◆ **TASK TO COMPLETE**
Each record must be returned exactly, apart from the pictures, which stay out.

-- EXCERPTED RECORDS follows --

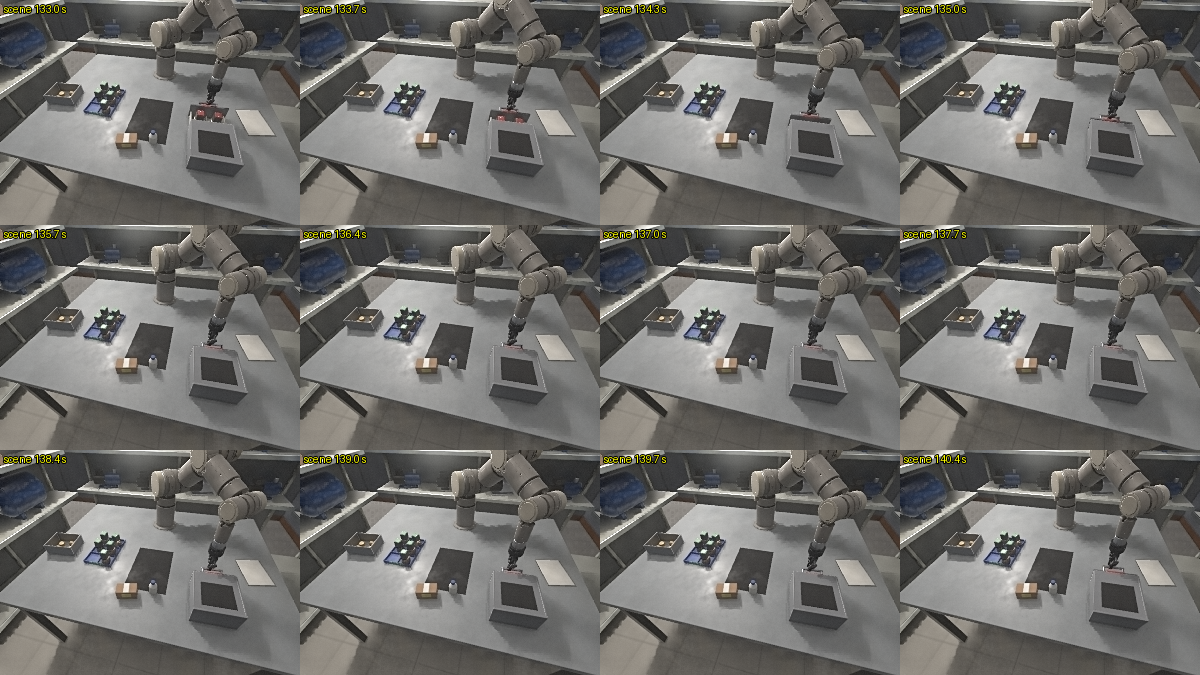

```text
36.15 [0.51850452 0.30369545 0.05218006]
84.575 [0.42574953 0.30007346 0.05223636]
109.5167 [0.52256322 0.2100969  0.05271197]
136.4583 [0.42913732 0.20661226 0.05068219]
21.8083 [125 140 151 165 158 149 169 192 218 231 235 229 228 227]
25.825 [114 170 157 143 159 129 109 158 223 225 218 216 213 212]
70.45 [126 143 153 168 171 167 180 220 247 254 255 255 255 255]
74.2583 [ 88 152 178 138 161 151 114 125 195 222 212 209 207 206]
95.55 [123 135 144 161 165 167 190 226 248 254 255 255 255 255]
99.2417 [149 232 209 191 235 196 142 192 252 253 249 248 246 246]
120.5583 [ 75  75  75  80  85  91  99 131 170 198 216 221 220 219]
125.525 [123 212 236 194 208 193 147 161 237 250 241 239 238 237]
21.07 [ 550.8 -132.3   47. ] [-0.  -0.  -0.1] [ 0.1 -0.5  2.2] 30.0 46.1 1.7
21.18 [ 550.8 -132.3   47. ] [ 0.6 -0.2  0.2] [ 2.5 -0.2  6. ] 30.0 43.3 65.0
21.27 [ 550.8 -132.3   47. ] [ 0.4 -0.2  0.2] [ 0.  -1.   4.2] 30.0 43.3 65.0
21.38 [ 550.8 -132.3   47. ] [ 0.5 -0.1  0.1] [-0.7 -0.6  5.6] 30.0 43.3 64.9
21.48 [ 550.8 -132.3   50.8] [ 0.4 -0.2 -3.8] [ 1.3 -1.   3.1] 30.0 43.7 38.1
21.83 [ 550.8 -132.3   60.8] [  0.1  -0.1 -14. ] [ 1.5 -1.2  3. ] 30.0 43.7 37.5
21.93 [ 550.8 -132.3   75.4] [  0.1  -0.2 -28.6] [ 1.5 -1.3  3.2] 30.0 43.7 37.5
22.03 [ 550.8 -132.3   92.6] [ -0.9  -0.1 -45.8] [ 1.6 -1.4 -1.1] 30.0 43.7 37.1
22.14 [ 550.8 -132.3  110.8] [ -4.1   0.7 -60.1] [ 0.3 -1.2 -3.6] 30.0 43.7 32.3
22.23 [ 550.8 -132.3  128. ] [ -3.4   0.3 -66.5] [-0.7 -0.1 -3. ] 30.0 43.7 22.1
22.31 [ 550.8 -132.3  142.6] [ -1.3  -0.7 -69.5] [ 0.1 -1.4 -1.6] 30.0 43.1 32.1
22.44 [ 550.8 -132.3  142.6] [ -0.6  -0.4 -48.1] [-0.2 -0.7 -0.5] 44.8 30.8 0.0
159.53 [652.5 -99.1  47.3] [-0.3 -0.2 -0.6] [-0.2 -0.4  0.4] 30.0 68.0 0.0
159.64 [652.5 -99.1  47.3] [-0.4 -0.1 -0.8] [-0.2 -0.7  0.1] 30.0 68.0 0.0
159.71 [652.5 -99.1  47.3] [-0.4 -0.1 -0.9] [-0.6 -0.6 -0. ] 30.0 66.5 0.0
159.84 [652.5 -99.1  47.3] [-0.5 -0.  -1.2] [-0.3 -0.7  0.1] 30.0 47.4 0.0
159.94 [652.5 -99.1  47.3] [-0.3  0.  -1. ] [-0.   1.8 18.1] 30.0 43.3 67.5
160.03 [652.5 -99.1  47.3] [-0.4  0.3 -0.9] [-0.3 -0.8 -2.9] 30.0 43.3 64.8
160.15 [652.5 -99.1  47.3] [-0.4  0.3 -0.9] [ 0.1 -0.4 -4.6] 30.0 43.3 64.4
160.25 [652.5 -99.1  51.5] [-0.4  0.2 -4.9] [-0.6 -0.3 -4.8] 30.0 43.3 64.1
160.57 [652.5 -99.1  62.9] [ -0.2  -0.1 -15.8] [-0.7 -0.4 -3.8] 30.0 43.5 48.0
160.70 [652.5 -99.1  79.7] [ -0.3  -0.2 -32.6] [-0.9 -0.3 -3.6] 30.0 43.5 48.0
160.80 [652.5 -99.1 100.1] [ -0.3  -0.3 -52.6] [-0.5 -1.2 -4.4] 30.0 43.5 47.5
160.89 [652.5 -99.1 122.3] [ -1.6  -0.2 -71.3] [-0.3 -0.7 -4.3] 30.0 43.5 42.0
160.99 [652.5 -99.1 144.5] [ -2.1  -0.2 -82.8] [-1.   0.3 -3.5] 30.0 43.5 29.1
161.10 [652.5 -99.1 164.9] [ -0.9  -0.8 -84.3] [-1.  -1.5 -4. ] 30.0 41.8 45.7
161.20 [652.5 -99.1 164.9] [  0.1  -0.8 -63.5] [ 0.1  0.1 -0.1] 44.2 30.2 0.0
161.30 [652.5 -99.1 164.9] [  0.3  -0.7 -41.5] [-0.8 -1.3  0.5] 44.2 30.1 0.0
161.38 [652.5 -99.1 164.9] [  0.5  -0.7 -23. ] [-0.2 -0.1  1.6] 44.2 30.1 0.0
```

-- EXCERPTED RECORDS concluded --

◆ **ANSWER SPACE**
```text
36.15 [0.51850452 0.30369545 0.05218006]
84.575 [0.42574953 0.30007346 0.05223636]
109.5167 [0.52256322 0.2100969  0.05271197]
136.4583 [0.42913732 0.20661226 0.05068219]
21.8083 [125 140 151 165 158 149 169 192 218 231 235 229 228 227]
25.825 [114 170 157 143 159 129 109 158 223 225 218 216 213 212]
70.45 [126 143 153 168 171 167 180 220 247 254 255 255 255 255]
74.2583 [ 88 152 178 138 161 151 114 125 195 222 212 209 207 206]
95.55 [123 135 144 161 165 167 190 226 248 254 255 255 255 255]
99.2417 [149 232 209 191 235 196 142 192 252 253 249 248 246 246]
120.5583 [ 75  75  75  80  85  91  99 131 170 198 216 221 220 219]
125.525 [123 212 236 194 208 193 147 161 237 250 241 239 238 237]
21.07 [ 550.8 -132.3   47. ] [-0.  -0.  -0.1] [ 0.1 -0.5  2.2] 30.0 46.1 1.7
21.18 [ 550.8 -132.3   47. ] [ 0.6 -0.2  0.2] [ 2.5 -0.2  6. ] 30.0 43.3 65.0
21.27 [ 550.8 -132.3   47. ] [ 0.4 -0.2  0.2] [ 0.  -1.   4.2] 30.0 43.3 65.0
21.38 [ 550.8 -132.3   47. ] [ 0.5 -0.1  0.1] [-0.7 -0.6  5.6] 30.0 43.3 64.9
21.48 [ 550.8 -132.3   50.8] [ 0.4 -0.2 -3.8] [ 1.3 -1.   3.1] 30.0 43.7 38.1
21.83 [ 550.8 -132.3   60.8] [  0.1  -0.1 -14. ] [ 1.5 -1.2  3. ] 30.0 43.7 37.5
21.93 [ 550.8 -132.3   75.4] [  0.1  -0.2 -28.6] [ 1.5 -1.3  3.2] 30.0 43.7 37.5
22.03 [ 550.8 -132.3   92.6] [ -0.9  -0.1 -45.8] [ 1.6 -1.4 -1.1] 30.0 43.7 37.1
22.14 [ 550.8 -132.3  110.8] [ -4.1   0.7 -60.1] [ 0.3 -1.2 -3.6] 30.0 43.7 32.3
22.23 [ 550.8 -132.3  128. ] [ -3.4   0.3 -66.5] [-0.7 -0.1 -3. ] 30.0 43.7 22.1
22.31 [ 550.8 -132.3  142.6] [ -1.3  -0.7 -69.5] [ 0.1 -1.4 -1.6] 30.0 43.1 32.1
22.44 [ 550.8 -132.3  142.6] [ -0.6  -0.4 -48.1] [-0.2 -0.7 -0.5] 44.8 30.8 0.0
159.53 [652.5 -99.1  47.3] [-0.3 -0.2 -0.6] [-0.2 -0.4  0.4] 30.0 68.0 0.0
159.64 [652.5 -99.1  47.3] [-0.4 -0.1 -0.8] [-0.2 -0.7  0.1] 30.0 68.0 0.0
159.71 [652.5 -99.1  47.3] [-0.4 -0.1 -0.9] [-0.6 -0.6 -0. ] 30.0 66.5 0.0
159.84 [652.5 -99.1  47.3] [-0.5 -0.  -1.2] [-0.3 -0.7  0.1] 30.0 47.4 0.0
159.94 [652.5 -99.1  47.3] [-0.3  0.  -1. ] [-0.   1.8 18.1] 30.0 43.3 67.5
160.03 [652.5 -99.1  47.3] [-0.4  0.3 -0.9] [-0.3 -0.8 -2.9] 30.0 43.3 64.8
160.15 [652.5 -99.1  47.3] [-0.4  0.3 -0.9] [ 0.1 -0.4 -4.6] 30.0 43.3 64.4
160.25 [652.5 -99.1  51.5] [-0.4  0.2 -4.9] [-0.6 -0.3 -4.8] 30.0 43.3 64.1
160.57 [652.5 -99.1  62.9] [ -0.2  -0.1 -15.8] [-0.7 -0.4 -3.8] 30.0 43.5 48.0
160.70 [652.5 -99.1  79.7] [ -0.3  -0.2 -32.6] [-0.9 -0.3 -3.6] 30.0 43.5 48.0
160.80 [652.5 -99.1 100.1] [ -0.3  -0.3 -52.6] [-0.5 -1.2 -4.4] 30.0 43.5 47.5
160.89 [652.5 -99.1 122.3] [ -1.6  -0.2 -71.3] [-0.3 -0.7 -4.3] 30.0 43.5 42.0
160.99 [652.5 -99.1 144.5] [ -2.1  -0.2 -82.8] [-1.   0.3 -3.5] 30.0 43.5 29.1
161.10 [652.5 -99.1 164.9] [ -0.9  -0.8 -84.3] [-1.  -1.5 -4. ] 30.0 41.8 45.7
161.20 [652.5 -99.1 164.9] [  0.1  -0.8 -63.5] [ 0.1  0.1 -0.1] 44.2 30.2 0.0
161.30 [652.5 -99.1 164.9] [  0.3  -0.7 -41.5] [-0.8 -1.3  0.5] 44.2 30.1 0.0
161.38 [652.5 -99.1 164.9] [  0.5  -0.7 -23. ] [-0.2 -0.1  1.6] 44.2 30.1 0.0
```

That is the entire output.